The European Union and the United Kingdom have vaccinated over 60 per cent of their populations and high-income countries have administered 48 times more doses per person, than low-income nations.

“The staggering inequity and severe lag in shipments of vaccines threatens to turn areas in Africa with low vaccination rates into breeding grounds for vaccine-resistant variants.

“This could end up sending the whole world back to square one,” Moeti warned.

WHO is ramping up support to African countries to identify and address gaps in their COVID-19 vaccine rollouts.

The agency has assisted 15 countries in conducting intra-action reviews and offered recommendations for improvements. The reviews have shown that vaccine supply security and uncertainty around deliveries has been a major impediment.

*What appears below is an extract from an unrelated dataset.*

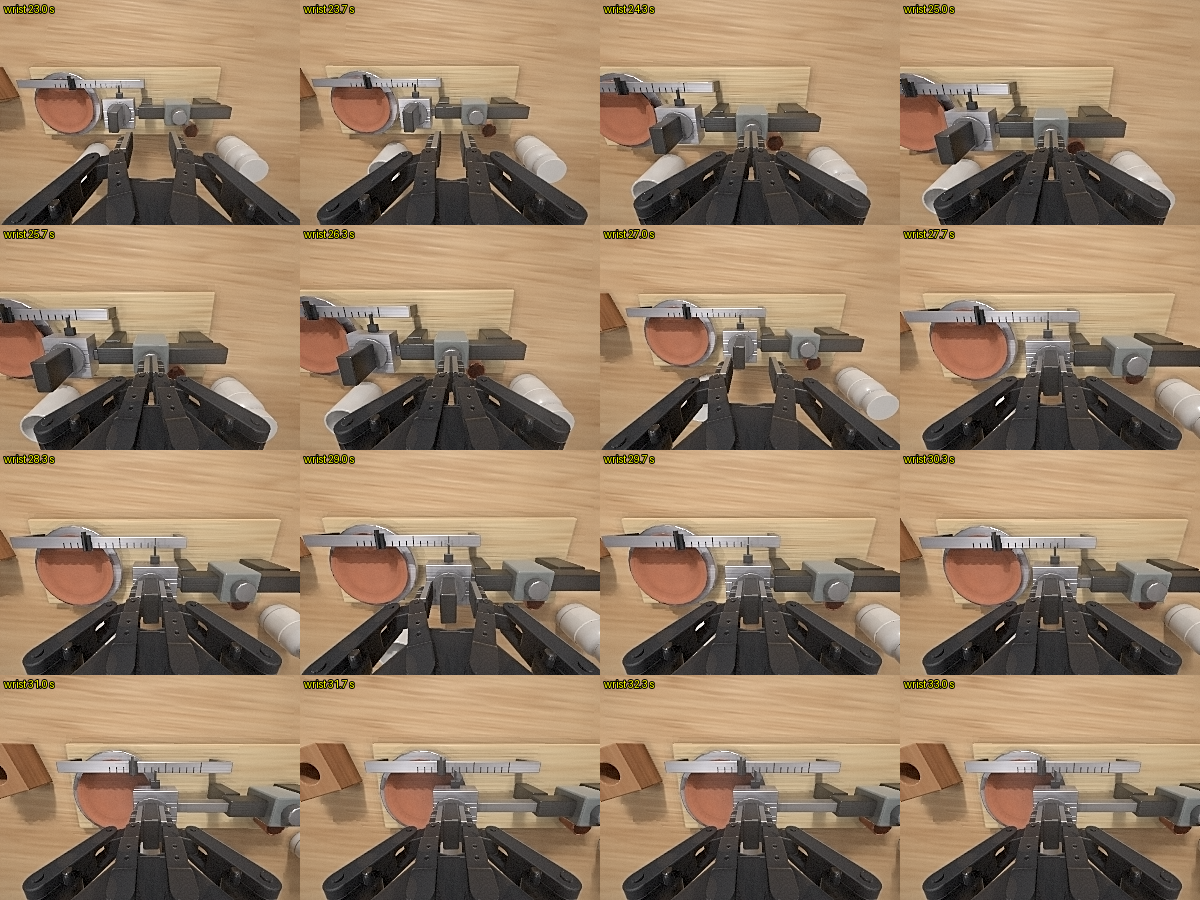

With over 300 staff in place across Africa supporting the COVID-19 response, WHO is deploying experts and producing support plans in specific areas, including securing staff, financing, strengthening supply chains and logistics, and boosting demand for vaccines.

As of Sept. 14, there were 8.06 million COVID-19 cases recorded in Africa and while the third wave wanes, there were nearly 125,000 new cases in the week ending on Sept. 22.

This represents a 27 per cent drop from the previous week, but weekly new cases are still at about the peak of the first wave, and 19 countries continue to report high or fast-rising case numbers.

Deaths fell by 19 per cent across Africa, to 2,531 reported in the week to Sept. 12.

The highly transmissible Delta variant has been found in 31 African countries.